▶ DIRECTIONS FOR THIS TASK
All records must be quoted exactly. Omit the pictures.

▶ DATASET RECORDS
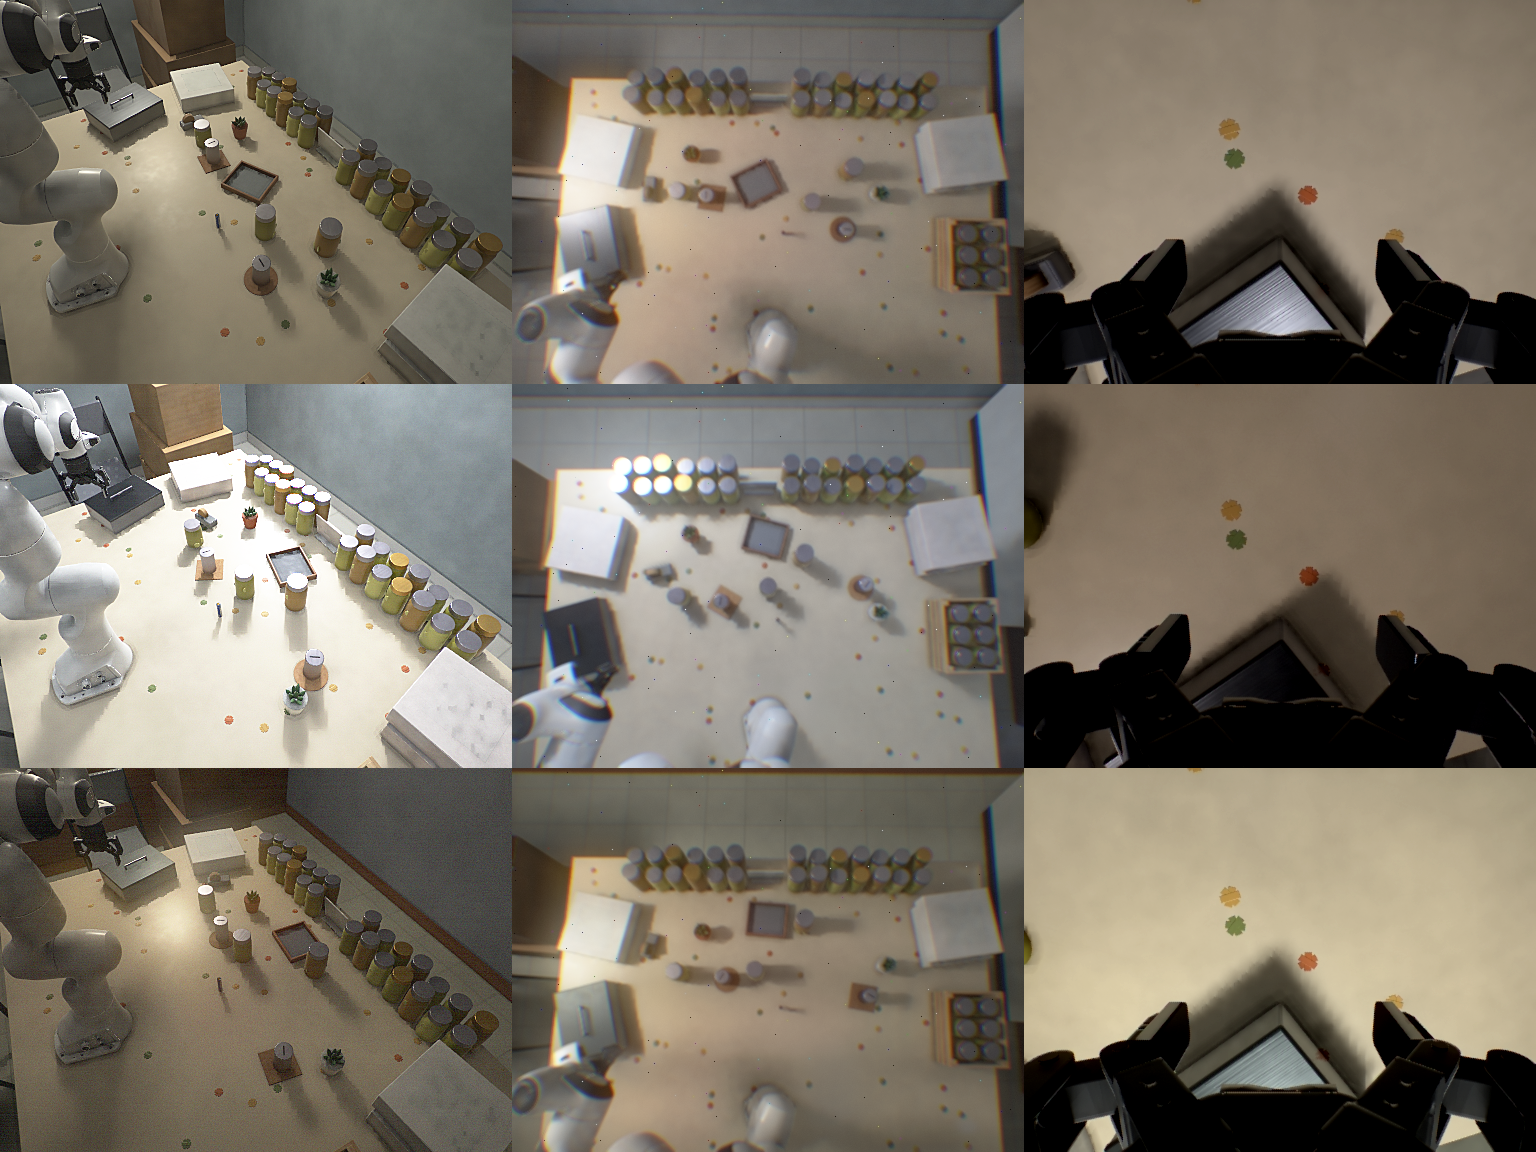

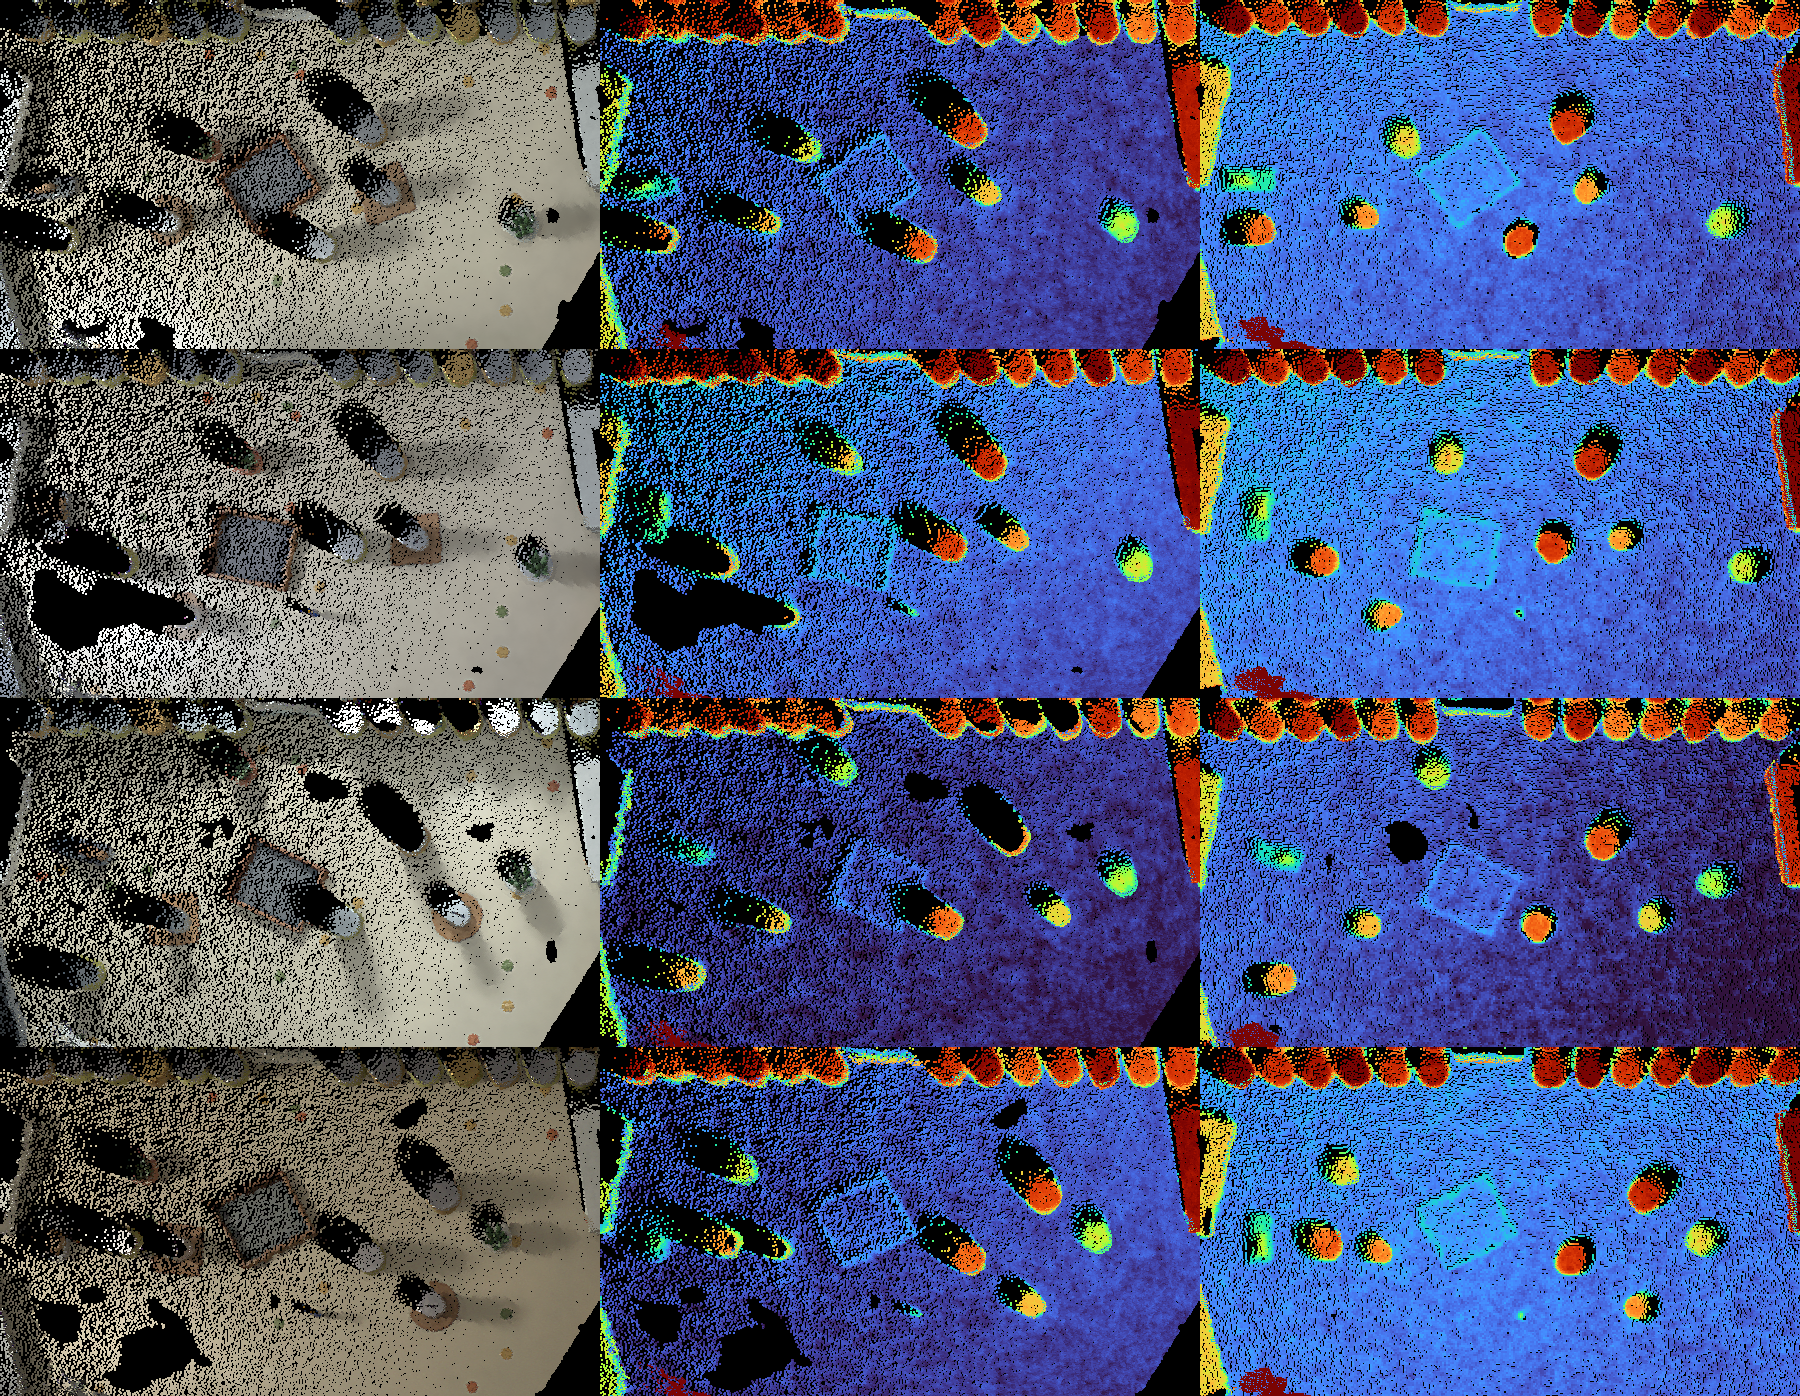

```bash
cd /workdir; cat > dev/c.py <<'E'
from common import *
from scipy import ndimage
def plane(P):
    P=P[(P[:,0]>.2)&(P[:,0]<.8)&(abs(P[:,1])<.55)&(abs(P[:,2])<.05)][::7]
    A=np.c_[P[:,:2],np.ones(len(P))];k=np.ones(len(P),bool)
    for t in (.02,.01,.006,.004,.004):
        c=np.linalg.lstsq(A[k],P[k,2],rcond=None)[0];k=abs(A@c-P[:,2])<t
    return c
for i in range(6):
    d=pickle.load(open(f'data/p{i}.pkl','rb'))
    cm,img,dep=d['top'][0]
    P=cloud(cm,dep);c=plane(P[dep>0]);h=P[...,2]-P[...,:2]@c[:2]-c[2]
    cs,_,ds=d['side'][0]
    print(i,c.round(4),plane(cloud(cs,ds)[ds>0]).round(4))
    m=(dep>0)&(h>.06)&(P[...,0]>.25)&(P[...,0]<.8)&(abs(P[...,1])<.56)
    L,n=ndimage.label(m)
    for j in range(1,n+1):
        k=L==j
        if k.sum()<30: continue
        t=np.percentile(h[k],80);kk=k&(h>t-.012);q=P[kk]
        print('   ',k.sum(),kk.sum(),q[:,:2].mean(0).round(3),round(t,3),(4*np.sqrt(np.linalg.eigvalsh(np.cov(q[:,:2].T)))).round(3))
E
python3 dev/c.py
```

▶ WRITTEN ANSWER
```bash
cd /workdir; cat > dev/c.py <<'E'
from common import *
from scipy import ndimage
def plane(P):
    P=P[(P[:,0]>.2)&(P[:,0]<.8)&(abs(P[:,1])<.55)&(abs(P[:,2])<.05)][::7]
    A=np.c_[P[:,:2],np.ones(len(P))];k=np.ones(len(P),bool)
    for t in (.02,.01,.006,.004,.004):
        c=np.linalg.lstsq(A[k],P[k,2],rcond=None)[0];k=abs(A@c-P[:,2])<t
    return c
for i in range(6):
    d=pickle.load(open(f'data/p{i}.pkl','rb'))
    cm,img,dep=d['top'][0]
    P=cloud(cm,dep);c=plane(P[dep>0]);h=P[...,2]-P[...,:2]@c[:2]-c[2]
    cs,_,ds=d['side'][0]
    print(i,c.round(4),plane(cloud(cs,ds)[ds>0]).round(4))
    m=(dep>0)&(h>.06)&(P[...,0]>.25)&(P[...,0]<.8)&(abs(P[...,1])<.56)
    L,n=ndimage.label(m)
    for j in range(1,n+1):
        k=L==j
        if k.sum()<30: continue
        t=np.percentile(h[k],80);kk=k&(h>t-.012);q=P[kk]
        print('   ',k.sum(),kk.sum(),q[:,:2].mean(0).round(3),round(t,3),(4*np.sqrt(np.linalg.eigvalsh(np.cov(q[:,:2].T)))).round(3))
E
python3 dev/c.py
```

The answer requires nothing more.